By: Maggie Vatter (CAS ’22)

VATICAN CITY – Just this past Monday, the Vatican decreed that weed was okay and has henceforth been encouraging all clergy members to smoke marijuana to chill out a little. However, speculation has arisen (like Christ on Easter) that it is because of Pope Francis’ own little weed habit. 

TMZ has just recently released images of what appears to be Pope Francis hotboxing his famous “popemobile”. What is even more interesting is the fact that the Pope seems to not be wearing his typical all-white holy robe, but rather a robe-sized baja hoodie. While not entirely clear, it seems that the Pope was smoking out of a cross-shaped bowl.

Blaze be to Jesus!

“Pope Francis has always been a little more loose than my other bosses [former popes],” says Cardinal Lucius Fir. “It freakin’ rocks!” Cardinal Fir then quickly stepped away to repent for cursing.
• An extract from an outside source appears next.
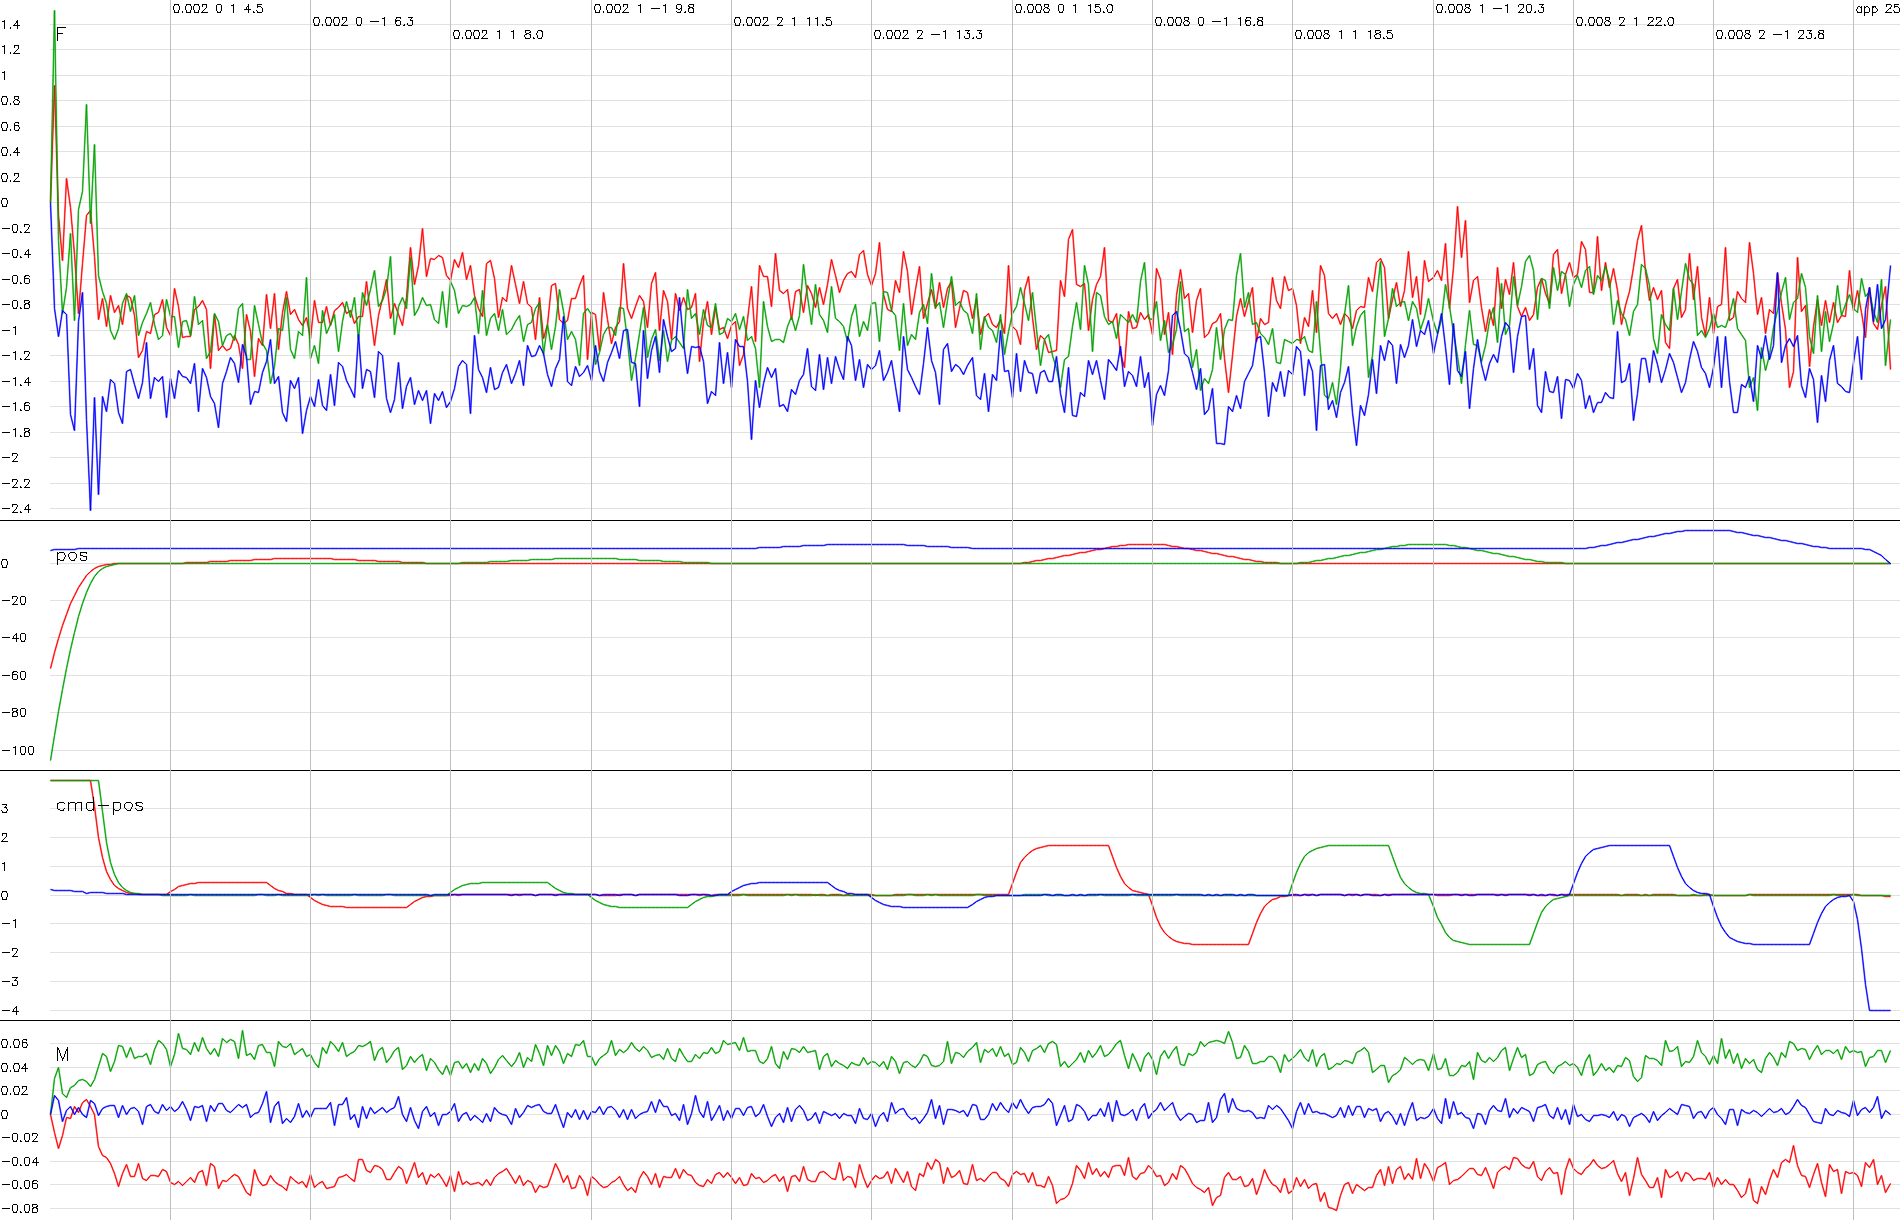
To further support their commitment to accepting weed, the Vatican has launched a global campaign to rebrand what had been known as the “Devil’s Lettuce” to become “God’s Grass.”

The Bunion has reached out to the Papa for comment, but his spokespeople said that he was currently greened out and “talking to God.” 

To conservative Christian parents everywhere: it’s time to bring back your kid from Jesus camp – it’s okay for them to smoke weed now!